Report Touts Sensorimotor Benefits of Music Training, Calls for More Studies
Learning to play a musical instrument could improve cerebral palsy (CP) patients’ hand movement and strengthen their sensorimotor skills, researchers said in the journal Neural Plasticity.
Conventional CP rehabilitation does not engages the entire brain like playing an instrument, but few studies have explored the idea, researchers from Technical University of Munich wrote in the report, “The Case for Musical Instrument Training in Cerebral Palsy for Neurorehabilitation.“
In their review, the researchers argued that, because CP is caused by a non-progressive brain injury, rehabilitation programs that harness the plastic potential of the brain are likely to offer long-term benefits. They called for more experimental studies to explore musical training.
Studies have shown CP patients often have structural brain changes in regions that deal with sensations and movement. Brain scans show children with CP do not react well to touch, and their brains are less active during tests in which they must discriminate between objects based on sensation.
The researchers said musical training has many attributes that make it ideal for movement and sensorimotor rehabilitation. In addition to the need for hand and finger coordination, playing an instrument requires that movements be synchronized with auditory, visual, and sensory information.
That, in turn, involves neural signaling to and from muscles, as well as between different parts of the brain and spinal cord.
Music has been used before in CP rehabilitation programs — to help patients develop a more symmetrical or balanced gait, or to promote relaxation and motivation — but not often for working on hand movements.
In one of the few studies to assessed that, five adults with CP who trained twice a week for six to 12 weeks were able to improve their playing speed on MIDI keyboards to levels close to controls.
Another study let 18 children and adolescents, ages 6 to 16, receive individual piano training for 18 months.
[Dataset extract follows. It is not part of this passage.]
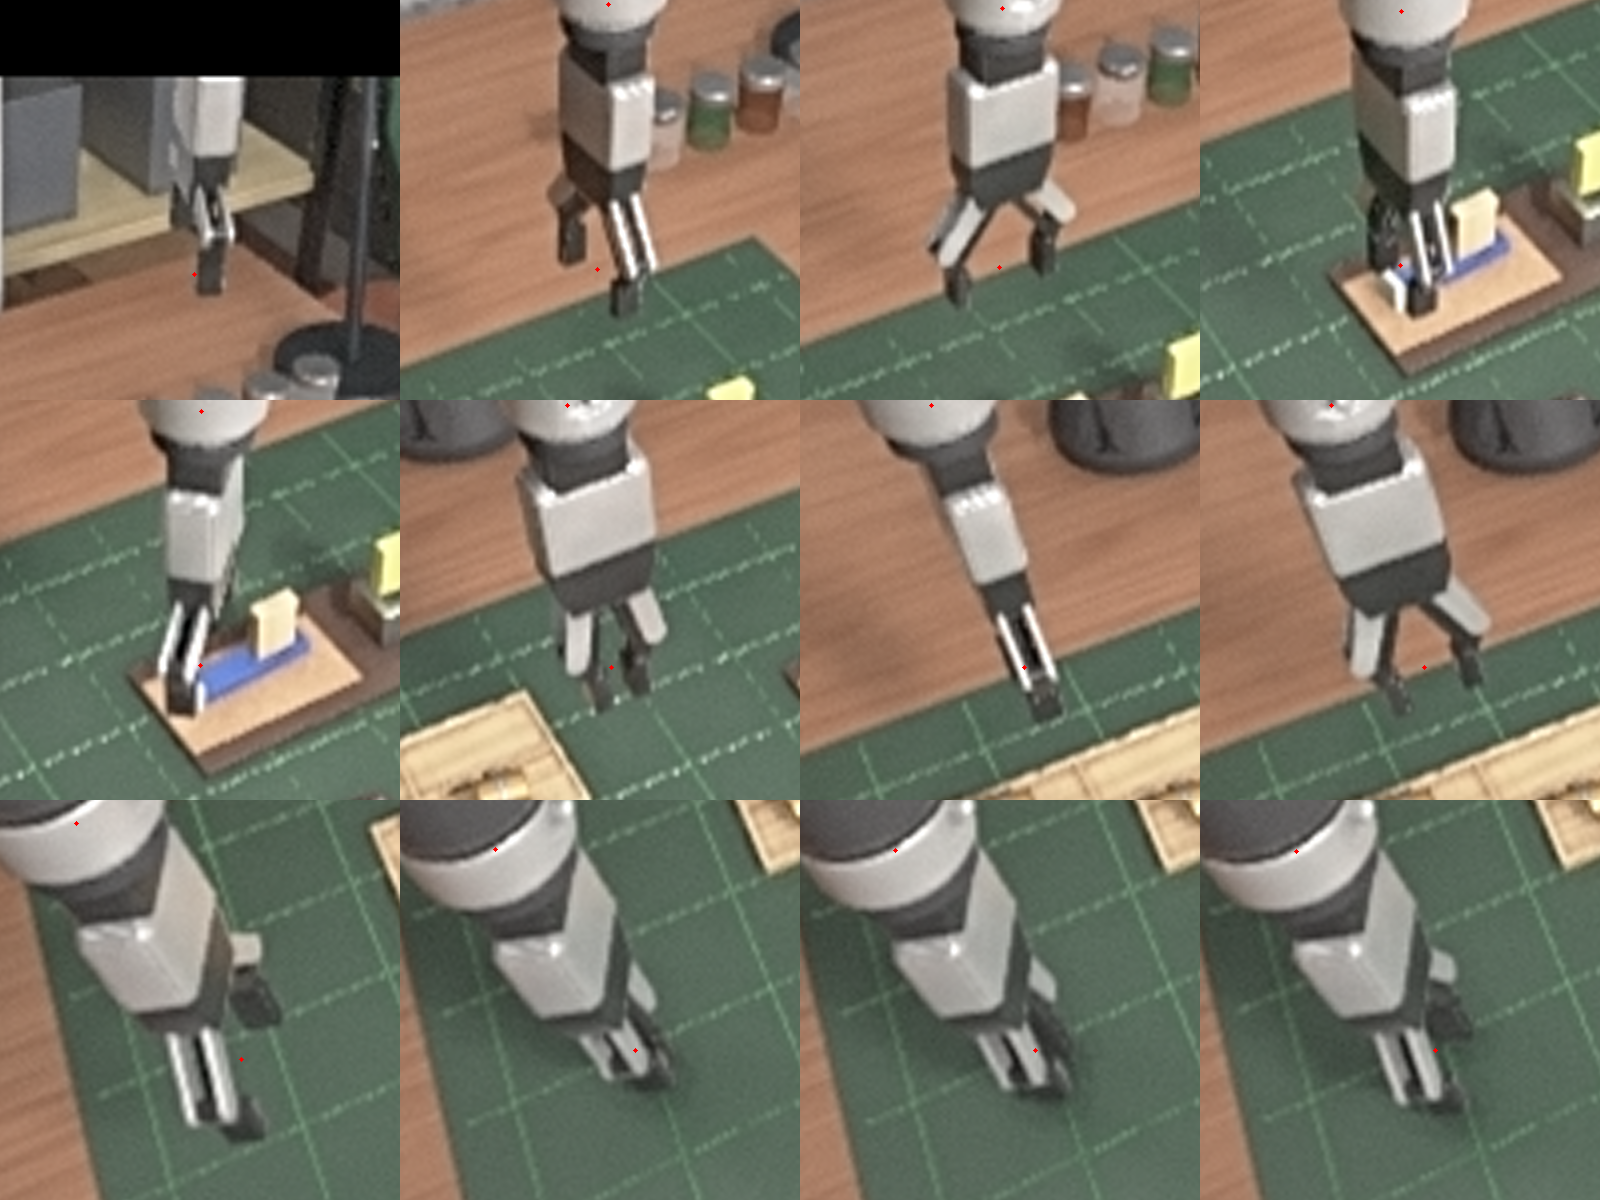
The study showed that the variability of their keystroke timing was reduced. Furthermore, connections between the patients’ cerebellum and primary motor cortex — the main region of the brain that deals with movement — improved, compared to those who received conventional therapy.
The researchers behind the review said musical therapy’s benefits likely extend beyond the nerve pathways that deal directly with movement. Because playing an instrument engages the entire central nervous system, they argued that such training would likely impact sensorimotor interactions, leading to coordinated motor responses.
Patients vary greatly in the symptoms they display and the underlying brain damage, so personalized training is likely to have the greatest benefit, the researchers said.
“Individualized training that takes into account the specific impairments and development stage of each patient, as well as the individual training period required for plastic changes to occur, may in this case be advised in order to maximize benefit,” they wrote.